In this book, we follow the adventures of Gerren from his outpost on Lake Rathetear through the Rathe Mountains which have been taken by the Rallosian Army.
Gerren dressed simply. His task would require stealth and speed, for the aviaks reported bands of ogres patrolling the familiar paths through the Rathe Mountains. If Gerren were to break through their lines, he would need to blaze his own trail. And Gerren definitely needed to make his way through — he and fellow Guardsman Ilkalla had been at the Qeynos’ outpost on Lake Rathetear for several months while the Rallosian Army crept closer. Now, the Rallosians were building an enormous barge to carry them across the water.
Ilkalla pressed a dried gnoll’s foot into Gerren’s hand. “For luck,” she said. “I don’t know why, but we’ve always had that in our family; I want you to carry it with you on this journey.” Neither of them said it, but they both knew it was true: the likelihood of his making it through was the equivalent of the aviaks and centaurs holding the Rallosians off. They did not expect to see each other again. After a quick meal, Gerren took a little-traveled way up the face of the slope along the edge of the Lake.

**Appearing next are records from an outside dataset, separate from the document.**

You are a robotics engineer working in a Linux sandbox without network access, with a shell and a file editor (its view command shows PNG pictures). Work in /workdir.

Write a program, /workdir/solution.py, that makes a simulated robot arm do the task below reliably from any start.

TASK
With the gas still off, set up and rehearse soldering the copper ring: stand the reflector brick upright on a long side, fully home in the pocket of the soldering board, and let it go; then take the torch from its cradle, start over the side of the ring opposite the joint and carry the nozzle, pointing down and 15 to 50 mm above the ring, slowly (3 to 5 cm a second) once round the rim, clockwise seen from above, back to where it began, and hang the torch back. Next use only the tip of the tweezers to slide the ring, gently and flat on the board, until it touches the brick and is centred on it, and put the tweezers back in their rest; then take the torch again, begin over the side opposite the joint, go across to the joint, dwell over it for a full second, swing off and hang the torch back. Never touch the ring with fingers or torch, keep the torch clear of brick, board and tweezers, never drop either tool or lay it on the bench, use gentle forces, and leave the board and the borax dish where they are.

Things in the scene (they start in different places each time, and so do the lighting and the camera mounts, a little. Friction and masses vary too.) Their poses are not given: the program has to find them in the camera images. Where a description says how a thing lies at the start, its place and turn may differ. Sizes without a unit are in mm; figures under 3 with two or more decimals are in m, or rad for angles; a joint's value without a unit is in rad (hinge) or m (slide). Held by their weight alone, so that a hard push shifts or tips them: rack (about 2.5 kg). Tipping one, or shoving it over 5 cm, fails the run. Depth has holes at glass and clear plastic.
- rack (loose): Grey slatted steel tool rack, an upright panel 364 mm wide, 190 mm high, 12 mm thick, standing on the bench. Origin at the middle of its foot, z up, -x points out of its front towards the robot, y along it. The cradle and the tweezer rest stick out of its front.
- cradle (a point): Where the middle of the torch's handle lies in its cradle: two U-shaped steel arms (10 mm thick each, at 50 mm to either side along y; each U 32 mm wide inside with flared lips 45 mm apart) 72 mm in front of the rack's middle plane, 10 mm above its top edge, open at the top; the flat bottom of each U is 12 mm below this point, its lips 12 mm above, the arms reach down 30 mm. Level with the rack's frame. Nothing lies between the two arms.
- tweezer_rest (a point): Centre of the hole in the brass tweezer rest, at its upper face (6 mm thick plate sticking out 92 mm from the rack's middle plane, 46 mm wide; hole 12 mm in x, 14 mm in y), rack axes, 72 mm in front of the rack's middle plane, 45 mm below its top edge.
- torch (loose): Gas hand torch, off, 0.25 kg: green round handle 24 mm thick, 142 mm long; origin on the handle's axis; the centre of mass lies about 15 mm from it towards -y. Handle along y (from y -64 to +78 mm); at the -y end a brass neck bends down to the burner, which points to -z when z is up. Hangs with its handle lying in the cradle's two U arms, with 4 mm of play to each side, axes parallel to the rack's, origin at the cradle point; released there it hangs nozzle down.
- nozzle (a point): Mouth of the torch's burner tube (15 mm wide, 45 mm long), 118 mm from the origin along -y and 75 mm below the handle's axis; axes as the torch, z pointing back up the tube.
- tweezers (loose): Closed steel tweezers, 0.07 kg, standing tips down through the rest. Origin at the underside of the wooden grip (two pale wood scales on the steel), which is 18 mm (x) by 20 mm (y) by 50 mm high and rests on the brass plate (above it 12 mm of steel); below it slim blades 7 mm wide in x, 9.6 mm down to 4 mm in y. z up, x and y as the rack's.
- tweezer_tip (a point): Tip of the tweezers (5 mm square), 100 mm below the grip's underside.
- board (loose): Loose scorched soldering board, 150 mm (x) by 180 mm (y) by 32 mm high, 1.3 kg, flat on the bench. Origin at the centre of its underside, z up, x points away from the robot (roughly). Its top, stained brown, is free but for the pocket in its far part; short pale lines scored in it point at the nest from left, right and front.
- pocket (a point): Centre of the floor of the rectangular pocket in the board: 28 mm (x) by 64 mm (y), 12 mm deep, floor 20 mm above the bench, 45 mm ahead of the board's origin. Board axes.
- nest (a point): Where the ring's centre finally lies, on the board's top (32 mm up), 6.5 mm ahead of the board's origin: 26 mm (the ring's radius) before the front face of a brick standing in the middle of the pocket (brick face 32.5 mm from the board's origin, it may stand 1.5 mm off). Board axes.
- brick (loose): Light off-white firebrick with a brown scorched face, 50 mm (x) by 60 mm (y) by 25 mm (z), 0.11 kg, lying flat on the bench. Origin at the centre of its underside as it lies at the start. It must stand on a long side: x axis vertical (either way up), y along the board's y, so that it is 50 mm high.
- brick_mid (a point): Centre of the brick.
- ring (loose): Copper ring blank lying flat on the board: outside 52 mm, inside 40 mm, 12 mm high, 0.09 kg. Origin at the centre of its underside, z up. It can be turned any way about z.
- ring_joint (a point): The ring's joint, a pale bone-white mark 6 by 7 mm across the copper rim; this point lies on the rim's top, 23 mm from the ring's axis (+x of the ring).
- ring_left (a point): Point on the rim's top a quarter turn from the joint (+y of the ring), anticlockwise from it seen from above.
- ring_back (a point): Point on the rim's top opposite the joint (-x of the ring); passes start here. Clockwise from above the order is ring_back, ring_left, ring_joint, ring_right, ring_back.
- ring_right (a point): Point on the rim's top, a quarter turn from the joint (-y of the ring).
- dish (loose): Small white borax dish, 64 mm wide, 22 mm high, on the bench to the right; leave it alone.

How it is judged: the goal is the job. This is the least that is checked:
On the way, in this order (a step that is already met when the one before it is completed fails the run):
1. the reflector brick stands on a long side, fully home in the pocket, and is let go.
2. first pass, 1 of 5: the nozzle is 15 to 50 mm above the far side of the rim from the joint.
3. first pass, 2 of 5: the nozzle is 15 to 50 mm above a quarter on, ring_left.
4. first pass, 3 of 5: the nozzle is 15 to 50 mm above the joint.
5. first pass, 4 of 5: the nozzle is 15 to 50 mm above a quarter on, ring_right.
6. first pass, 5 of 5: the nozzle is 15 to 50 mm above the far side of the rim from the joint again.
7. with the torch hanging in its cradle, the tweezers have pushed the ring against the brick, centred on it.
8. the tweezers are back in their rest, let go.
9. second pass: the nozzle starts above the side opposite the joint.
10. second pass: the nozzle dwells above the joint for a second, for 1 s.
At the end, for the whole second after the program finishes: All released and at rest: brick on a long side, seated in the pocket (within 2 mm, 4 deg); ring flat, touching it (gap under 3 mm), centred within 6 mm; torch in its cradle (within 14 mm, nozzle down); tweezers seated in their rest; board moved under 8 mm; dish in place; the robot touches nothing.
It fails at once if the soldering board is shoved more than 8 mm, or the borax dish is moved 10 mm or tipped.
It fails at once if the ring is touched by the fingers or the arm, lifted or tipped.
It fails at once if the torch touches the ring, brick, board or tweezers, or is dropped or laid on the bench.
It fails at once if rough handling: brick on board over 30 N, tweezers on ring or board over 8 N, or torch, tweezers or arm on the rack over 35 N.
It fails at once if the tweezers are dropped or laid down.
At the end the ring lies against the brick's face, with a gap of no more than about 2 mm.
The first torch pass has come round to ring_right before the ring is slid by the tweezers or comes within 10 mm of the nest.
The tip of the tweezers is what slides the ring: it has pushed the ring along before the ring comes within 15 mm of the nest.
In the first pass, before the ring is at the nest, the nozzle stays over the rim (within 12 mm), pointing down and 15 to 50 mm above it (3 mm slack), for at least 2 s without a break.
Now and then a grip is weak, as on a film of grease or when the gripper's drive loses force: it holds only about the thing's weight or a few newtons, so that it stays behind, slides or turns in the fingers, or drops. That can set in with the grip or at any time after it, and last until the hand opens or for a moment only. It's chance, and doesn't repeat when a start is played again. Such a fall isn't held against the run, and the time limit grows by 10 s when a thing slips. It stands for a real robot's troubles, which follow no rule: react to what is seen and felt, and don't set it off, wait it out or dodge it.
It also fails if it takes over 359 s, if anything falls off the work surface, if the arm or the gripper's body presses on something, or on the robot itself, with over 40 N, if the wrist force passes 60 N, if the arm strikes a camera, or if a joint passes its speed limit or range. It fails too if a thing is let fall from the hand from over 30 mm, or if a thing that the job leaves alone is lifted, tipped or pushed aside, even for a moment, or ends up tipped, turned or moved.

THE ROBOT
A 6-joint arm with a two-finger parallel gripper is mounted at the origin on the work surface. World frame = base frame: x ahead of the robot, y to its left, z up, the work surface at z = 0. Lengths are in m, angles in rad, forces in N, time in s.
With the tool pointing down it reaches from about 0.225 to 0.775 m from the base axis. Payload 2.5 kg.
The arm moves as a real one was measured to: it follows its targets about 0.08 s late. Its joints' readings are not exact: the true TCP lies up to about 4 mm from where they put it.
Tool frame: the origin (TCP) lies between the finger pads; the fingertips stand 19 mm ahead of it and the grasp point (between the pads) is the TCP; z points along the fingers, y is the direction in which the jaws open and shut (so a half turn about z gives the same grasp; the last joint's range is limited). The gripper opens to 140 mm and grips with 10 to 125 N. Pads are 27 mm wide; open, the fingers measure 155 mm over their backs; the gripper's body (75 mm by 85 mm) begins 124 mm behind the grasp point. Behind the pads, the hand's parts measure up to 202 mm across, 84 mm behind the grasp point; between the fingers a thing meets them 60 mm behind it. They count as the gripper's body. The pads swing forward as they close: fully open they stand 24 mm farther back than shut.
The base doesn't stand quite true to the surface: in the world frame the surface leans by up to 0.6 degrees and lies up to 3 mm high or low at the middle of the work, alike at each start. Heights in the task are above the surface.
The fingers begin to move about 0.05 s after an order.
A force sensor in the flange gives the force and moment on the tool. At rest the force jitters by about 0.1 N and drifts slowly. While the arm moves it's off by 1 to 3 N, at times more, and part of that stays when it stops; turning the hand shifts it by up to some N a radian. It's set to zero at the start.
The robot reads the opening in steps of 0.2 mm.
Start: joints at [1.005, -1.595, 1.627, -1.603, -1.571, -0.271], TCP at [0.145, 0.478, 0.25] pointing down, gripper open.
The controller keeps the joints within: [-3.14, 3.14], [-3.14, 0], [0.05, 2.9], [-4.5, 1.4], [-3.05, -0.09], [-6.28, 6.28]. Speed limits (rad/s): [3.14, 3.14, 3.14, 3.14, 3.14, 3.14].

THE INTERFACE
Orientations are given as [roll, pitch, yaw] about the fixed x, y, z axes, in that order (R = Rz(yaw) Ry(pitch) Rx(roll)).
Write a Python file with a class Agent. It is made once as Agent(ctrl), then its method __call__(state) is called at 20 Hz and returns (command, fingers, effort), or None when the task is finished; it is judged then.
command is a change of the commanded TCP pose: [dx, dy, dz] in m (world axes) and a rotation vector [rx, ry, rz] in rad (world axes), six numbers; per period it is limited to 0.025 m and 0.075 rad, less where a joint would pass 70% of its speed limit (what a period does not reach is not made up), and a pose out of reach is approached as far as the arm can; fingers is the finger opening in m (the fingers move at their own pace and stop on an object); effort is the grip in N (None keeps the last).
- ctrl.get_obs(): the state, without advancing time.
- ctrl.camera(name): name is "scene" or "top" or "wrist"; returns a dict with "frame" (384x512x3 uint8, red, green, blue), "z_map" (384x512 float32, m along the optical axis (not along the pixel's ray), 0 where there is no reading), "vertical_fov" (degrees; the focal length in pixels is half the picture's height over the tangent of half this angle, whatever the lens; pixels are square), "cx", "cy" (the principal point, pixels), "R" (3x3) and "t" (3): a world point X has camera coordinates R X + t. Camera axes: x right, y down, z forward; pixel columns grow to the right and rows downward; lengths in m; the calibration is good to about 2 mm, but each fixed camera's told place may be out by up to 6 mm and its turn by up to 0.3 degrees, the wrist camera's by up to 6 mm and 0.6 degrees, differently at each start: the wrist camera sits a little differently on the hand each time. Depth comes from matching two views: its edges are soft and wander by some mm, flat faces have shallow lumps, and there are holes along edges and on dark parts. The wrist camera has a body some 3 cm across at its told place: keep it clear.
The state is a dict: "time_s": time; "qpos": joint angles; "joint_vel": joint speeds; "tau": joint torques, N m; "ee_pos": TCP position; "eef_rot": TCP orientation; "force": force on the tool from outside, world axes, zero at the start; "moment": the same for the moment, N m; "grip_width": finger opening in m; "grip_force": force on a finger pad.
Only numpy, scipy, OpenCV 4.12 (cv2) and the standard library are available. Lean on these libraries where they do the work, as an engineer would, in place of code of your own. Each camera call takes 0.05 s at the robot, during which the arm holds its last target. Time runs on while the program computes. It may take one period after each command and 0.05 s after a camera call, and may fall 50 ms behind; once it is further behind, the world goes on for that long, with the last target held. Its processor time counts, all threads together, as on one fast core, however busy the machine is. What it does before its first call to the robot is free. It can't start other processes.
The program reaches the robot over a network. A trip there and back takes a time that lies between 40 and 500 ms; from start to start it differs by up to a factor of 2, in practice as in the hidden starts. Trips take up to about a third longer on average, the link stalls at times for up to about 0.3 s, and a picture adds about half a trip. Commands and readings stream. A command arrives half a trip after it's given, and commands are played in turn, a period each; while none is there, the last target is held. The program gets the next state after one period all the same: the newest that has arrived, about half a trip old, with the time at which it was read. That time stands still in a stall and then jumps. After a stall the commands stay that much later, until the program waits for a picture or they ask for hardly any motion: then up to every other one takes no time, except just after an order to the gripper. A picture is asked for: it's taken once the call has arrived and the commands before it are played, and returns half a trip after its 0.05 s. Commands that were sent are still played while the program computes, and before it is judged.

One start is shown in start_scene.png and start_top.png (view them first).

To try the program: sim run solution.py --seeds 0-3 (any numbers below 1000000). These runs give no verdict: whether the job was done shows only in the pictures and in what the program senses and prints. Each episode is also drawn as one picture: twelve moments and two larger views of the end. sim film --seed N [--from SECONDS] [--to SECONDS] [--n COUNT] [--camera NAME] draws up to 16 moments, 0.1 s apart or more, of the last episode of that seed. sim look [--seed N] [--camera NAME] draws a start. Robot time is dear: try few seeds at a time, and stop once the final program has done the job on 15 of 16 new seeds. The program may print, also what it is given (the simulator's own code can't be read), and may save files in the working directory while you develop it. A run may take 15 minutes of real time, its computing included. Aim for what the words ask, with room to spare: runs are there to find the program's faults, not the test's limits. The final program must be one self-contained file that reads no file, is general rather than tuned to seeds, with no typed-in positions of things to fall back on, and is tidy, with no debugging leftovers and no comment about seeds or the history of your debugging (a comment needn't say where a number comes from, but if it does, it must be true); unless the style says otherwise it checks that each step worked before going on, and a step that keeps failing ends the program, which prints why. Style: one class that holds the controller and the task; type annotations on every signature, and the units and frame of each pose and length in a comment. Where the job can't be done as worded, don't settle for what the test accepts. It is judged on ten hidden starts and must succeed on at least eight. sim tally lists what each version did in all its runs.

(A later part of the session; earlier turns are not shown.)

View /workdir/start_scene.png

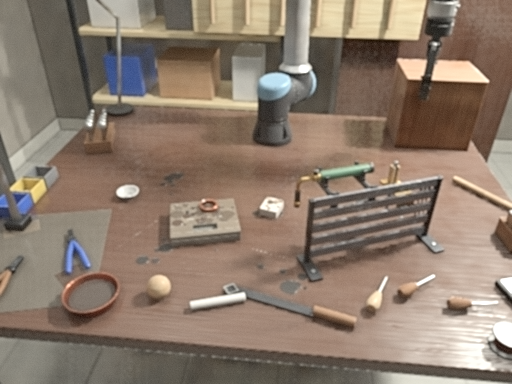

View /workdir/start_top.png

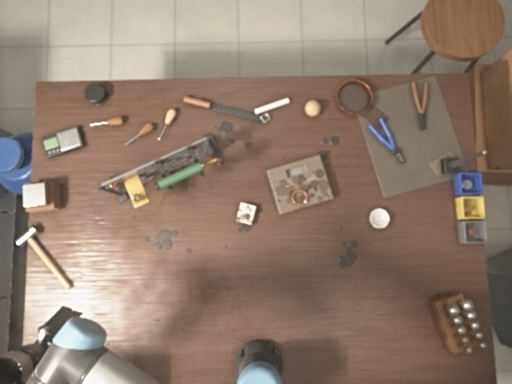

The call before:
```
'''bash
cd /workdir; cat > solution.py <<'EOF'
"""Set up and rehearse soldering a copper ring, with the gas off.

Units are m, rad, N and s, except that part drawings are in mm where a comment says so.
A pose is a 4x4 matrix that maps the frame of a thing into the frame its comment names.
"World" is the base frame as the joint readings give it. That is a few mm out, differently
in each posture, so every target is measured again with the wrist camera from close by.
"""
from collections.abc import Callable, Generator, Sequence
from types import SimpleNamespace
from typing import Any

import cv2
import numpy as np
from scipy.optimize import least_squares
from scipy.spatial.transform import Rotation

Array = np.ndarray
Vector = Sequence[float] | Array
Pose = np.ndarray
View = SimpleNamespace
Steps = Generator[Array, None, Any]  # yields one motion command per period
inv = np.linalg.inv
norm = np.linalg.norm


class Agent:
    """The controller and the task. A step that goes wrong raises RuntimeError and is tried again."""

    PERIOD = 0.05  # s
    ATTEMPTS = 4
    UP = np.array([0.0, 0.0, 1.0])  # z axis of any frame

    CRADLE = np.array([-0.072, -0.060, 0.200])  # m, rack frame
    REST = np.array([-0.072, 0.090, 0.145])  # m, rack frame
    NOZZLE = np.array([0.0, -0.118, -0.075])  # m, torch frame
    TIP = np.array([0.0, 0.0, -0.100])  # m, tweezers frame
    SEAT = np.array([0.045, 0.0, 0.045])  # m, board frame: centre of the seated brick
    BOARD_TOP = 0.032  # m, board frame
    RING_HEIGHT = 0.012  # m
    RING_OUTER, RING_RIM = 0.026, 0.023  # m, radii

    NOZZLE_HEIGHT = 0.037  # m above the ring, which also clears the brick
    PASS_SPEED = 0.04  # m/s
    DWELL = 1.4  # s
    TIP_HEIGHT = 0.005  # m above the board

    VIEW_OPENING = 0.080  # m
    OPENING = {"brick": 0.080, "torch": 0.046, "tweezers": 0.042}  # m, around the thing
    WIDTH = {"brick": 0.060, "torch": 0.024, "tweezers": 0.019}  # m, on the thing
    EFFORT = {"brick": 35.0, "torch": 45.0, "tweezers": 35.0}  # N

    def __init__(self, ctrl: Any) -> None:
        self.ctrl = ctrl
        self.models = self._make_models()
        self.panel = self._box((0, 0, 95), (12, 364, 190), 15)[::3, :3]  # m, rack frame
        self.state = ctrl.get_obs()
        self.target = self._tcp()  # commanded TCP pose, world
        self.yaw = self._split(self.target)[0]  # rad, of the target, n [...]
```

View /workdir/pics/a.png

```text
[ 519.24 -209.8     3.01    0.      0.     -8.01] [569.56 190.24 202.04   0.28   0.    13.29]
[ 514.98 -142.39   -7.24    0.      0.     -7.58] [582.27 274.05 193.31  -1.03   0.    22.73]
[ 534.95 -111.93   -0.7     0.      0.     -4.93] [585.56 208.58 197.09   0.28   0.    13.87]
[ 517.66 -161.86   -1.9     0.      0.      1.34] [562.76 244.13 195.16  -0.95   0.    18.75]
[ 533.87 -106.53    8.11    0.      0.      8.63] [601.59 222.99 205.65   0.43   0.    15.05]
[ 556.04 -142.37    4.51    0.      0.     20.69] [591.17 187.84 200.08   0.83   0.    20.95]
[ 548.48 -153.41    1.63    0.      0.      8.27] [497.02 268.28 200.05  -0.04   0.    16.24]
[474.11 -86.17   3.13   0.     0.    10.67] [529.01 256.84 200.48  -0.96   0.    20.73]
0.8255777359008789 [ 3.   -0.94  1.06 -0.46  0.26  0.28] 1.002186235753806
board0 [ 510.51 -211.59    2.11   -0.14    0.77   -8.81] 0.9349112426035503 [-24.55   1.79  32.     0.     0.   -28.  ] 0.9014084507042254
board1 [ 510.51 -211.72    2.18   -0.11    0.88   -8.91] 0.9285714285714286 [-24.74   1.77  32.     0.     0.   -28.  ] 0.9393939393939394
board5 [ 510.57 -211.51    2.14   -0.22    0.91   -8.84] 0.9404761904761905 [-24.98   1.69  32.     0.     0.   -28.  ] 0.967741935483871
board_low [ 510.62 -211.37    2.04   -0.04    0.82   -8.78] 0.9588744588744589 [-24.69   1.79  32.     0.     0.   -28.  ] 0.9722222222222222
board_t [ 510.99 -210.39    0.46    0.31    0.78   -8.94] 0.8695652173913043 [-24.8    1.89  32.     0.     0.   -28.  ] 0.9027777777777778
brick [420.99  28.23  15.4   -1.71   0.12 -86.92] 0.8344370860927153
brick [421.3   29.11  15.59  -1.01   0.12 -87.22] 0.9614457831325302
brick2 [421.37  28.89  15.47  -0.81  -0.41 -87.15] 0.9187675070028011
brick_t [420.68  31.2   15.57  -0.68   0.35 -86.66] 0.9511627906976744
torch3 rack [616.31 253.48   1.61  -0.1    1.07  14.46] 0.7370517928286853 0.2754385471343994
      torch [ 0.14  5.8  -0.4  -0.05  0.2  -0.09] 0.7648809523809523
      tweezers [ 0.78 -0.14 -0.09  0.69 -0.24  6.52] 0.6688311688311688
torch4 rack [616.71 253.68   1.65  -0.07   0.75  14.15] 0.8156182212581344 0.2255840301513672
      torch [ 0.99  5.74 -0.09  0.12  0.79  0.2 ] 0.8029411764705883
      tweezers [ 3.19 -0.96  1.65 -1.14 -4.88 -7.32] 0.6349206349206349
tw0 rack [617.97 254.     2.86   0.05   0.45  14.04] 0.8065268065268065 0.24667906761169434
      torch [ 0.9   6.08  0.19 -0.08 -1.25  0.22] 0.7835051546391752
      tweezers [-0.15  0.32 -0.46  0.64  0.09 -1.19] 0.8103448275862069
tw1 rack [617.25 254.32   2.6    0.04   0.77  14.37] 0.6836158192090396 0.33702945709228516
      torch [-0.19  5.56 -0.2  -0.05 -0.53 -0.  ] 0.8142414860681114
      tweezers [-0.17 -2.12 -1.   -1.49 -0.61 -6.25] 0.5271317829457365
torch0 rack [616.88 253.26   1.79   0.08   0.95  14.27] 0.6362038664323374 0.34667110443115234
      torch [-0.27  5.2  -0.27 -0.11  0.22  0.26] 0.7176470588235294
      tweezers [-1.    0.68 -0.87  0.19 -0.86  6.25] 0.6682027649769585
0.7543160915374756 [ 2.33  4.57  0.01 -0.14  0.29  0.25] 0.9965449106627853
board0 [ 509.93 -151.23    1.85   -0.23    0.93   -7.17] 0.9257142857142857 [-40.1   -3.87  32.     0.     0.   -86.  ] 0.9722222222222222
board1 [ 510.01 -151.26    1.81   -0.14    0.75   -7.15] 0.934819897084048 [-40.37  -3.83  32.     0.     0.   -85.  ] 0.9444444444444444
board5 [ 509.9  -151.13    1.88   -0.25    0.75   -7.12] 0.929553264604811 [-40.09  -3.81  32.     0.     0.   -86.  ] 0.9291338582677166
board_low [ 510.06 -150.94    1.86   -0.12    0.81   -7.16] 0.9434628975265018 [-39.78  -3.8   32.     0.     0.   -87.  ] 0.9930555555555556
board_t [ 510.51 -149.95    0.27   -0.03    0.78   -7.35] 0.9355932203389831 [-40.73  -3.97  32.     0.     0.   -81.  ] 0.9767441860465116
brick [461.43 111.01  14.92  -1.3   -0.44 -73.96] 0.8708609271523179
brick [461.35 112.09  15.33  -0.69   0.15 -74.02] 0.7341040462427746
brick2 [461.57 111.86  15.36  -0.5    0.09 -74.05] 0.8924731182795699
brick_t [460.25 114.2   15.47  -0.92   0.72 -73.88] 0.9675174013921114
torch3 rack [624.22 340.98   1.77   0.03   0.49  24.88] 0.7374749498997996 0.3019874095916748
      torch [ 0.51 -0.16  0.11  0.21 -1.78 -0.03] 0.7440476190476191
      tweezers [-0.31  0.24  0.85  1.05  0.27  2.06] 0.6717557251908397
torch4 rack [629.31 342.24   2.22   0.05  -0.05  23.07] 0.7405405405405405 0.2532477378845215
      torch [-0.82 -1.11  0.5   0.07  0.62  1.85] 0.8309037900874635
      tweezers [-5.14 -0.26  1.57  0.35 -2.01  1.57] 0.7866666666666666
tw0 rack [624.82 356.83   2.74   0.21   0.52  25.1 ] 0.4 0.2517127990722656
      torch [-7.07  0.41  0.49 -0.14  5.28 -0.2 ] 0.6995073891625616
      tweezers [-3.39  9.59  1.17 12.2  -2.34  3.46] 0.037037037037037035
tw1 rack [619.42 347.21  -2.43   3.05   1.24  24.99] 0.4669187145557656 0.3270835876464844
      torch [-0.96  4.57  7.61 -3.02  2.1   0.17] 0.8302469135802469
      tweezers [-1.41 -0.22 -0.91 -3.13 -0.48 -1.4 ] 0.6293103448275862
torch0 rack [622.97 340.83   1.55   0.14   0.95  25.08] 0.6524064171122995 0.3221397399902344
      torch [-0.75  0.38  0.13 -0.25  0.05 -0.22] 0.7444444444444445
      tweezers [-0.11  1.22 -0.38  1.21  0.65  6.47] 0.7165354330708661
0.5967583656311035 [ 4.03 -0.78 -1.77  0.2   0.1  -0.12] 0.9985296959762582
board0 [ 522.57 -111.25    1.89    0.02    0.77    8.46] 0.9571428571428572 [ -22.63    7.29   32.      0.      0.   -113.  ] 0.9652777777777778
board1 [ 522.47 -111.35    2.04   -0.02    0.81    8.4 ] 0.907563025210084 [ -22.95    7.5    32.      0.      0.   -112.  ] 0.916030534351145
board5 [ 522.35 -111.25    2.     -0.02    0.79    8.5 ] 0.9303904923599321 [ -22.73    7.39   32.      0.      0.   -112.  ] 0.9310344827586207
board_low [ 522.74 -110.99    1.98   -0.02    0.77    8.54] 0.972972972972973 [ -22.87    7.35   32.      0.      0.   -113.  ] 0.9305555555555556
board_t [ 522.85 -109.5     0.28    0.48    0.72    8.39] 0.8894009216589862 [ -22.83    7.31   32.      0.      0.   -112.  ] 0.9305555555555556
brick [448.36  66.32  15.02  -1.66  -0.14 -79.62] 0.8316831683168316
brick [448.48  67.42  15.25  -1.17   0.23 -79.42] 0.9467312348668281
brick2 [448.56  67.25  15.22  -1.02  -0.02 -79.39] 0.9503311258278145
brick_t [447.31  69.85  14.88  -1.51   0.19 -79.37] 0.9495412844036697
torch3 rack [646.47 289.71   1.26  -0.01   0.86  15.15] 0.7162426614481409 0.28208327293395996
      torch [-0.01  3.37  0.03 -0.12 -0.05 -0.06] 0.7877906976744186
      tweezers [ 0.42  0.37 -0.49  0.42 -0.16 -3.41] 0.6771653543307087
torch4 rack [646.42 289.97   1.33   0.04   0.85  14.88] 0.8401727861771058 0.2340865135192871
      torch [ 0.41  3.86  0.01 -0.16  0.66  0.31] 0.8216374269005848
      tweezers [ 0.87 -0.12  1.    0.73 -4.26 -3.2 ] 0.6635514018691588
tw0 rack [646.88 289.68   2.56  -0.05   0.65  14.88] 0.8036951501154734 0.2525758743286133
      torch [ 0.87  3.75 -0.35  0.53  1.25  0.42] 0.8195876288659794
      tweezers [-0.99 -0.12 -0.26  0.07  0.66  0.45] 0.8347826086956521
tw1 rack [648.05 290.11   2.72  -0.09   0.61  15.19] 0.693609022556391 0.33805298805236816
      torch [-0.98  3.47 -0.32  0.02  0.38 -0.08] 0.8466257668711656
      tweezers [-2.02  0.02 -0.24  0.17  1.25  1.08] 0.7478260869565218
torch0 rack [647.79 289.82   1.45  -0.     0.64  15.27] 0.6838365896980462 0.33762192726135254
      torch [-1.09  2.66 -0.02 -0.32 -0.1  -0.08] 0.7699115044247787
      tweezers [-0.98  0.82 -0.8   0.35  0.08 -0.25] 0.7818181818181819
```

“I can see now why this is travelled so infrequently,” Gerren muttered, pausing for a moment to catch his breath. The rocky mountain face was so steep that in some points, Gerren would need to retrace his steps to consider the options from several angles. Once, a slice of rock upon which he was perched gave way and he slid down quite a distance before being able to stop himself.
Three-quarters of the way up was a cleft in the rocks through which this path passed. The splintered boulders forming the opening folded over on the side facing the Lake, making it impossible to peer around. Gerren knew that if the Rallosians were already on the pathway beyond the rocks, he was doomed. There was no quick escape route. He unsheathed his knife and the gnoll’s foot Ilkalla had given him tumbled out, bouncing off the rocks down the face of the mountain.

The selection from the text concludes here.